The oil-rich country, which used to be one of the wealthiest in South America, is suffering from hyperinflation of 1.3 million percent, leaving millions of Venezuelan’s starving and causing a mass exodus of three-million people. Among the disastrous ideas lauded by these purveyors of illiterate economics are price controls, which led manufacturers of goods to simply stop manufacturing or importing them to Venezuela, as they were not making a profit. This has led to a scarcity of products, and as a result many Venezuelans are paying marked-up prices on the black market, or for those who cannot afford this, eating zoo animals.

It should go without saying that any economic model that results in people being forced to eat their own pets is far from ideal. Yet even at rock bottom, the curative powers of socialism’s alternative — free markets — are evident. Deng Xiaoping, the former Chinese Premier, had come to power just six years after the death of Mao Zedong, who had overseen the catastrophe of the Great Leap Forward, and with it, the deaths of an incalculably massive number of his own people.

Despite this, Deng opened up the Chinese economy to market forces. He slowly rolled back some of the worst socialist policies that had governed China for decades, resulting in a surge of prosperity. China was coming to enjoy the benefits that the liberal west took for granted. As Sir Vince Cable put it, Deng’s capitalist reforms were “an economic transformation which lifted hundreds of millions of people out of poverty and converted a poor, inward looking, totalitarian country into a global superpower.” 

So why is it that in Europe, Asia and the Americas alike, socialism has routinely failed, not only to make life better for ordinary people, but has actively made it worse?

Socialist states like Venezuela rely on central planning in order to function, with civil servants given responsibility for setting prices on everything from oil to bread. It's a concept that has failed spectacularly so many times. The fact is that bureaucrats rarely get the balance right. In the UK, tuition fees have created swathes of undervalued degrees; train fare caps stunt investment in the railway network. But even now, British politicians continue to call for price controls on rent and energy bills.

It’s one of the main lessons of socialist disasters of the last century, which instinctive interventionists have yet to learn. These systems have proved to be basically unworkable, let alone in the complex world of the 21st century. Market forces, based on hundreds of millions of voluntary exchanges every day, can judge the value of goods and services in a free society far better than any civil servant in Whitehall could ever hope to. Trying to understand, predict and outdo the billions of decisions made by consumers is impossible, but for some, the allure of central planning remains strong.

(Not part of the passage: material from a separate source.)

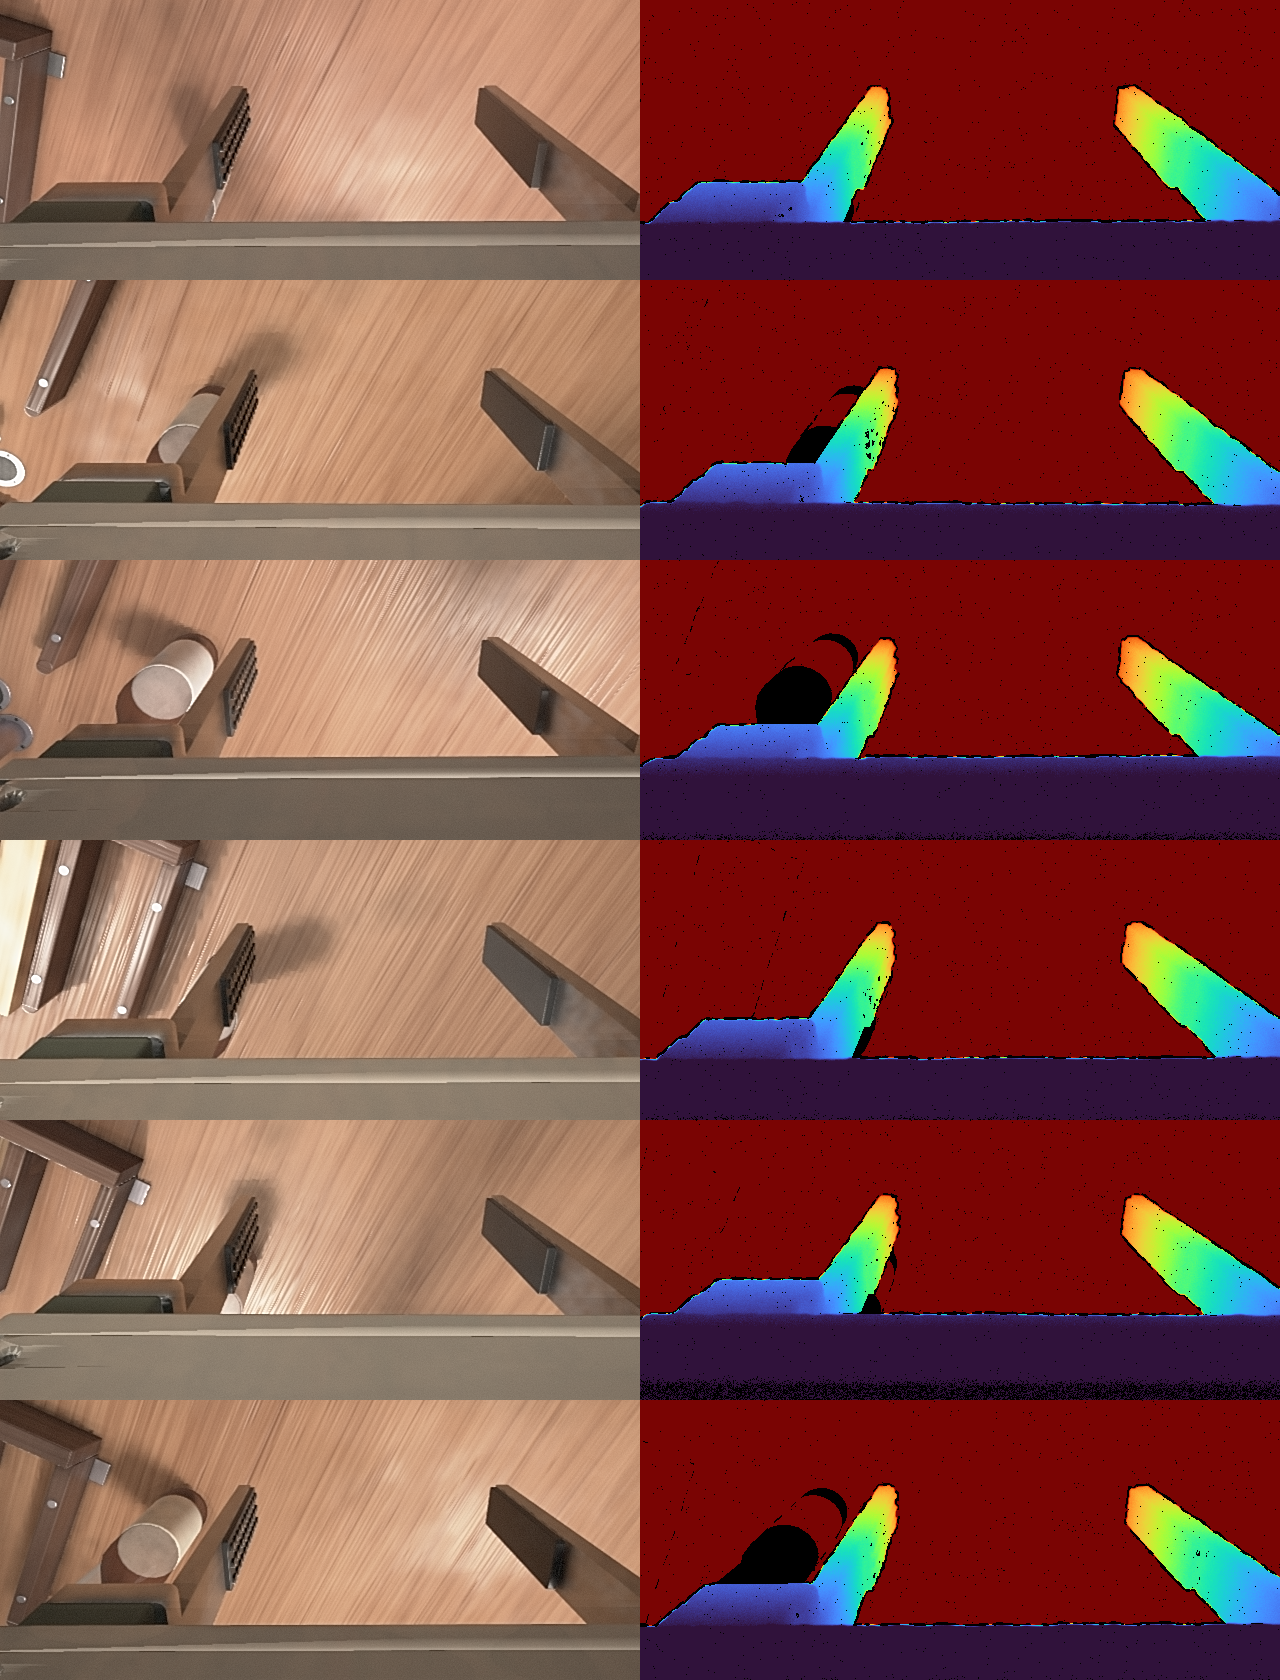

The other key lesson to learn from the failure of socialist regimes is that businesses aren’t the bad guys. When politicians in the UK sneer at ‘big business’, they express a serious ignorance of the role enterprise plays in keeping us all prosperous. Businesses generate wealth for their employees and the local community that they are part of, as well as tax revenue for the government to fund public services and infrastructure.

When businesses are obstructed by government, as we have seen in Venezuela, they leave, taking the jobs and assets they provide with them. They no longer sell those goods people desperately want to see. Or companies become dependent on overzealous government rules and regulations, and ordinary people lose again.

So when the Leader of the Opposition describes those paths as “inspiring”, it becomes crucial for organisations like the TPA to reject the socialist vision of the future in favour of a creed that not only values the rights of the individual in free markets, but has been proven time and again to work in practice.

The TPA was set up in order to stand up for the public who are constantly squeezed by greedy governments to pay for wasteful projects, and there is no more wasteful ideology than socialism. Lessons from around the world couldn't be any clearer. Hopefully we can help British politicians, from all sides of the political spectrum, understand that too.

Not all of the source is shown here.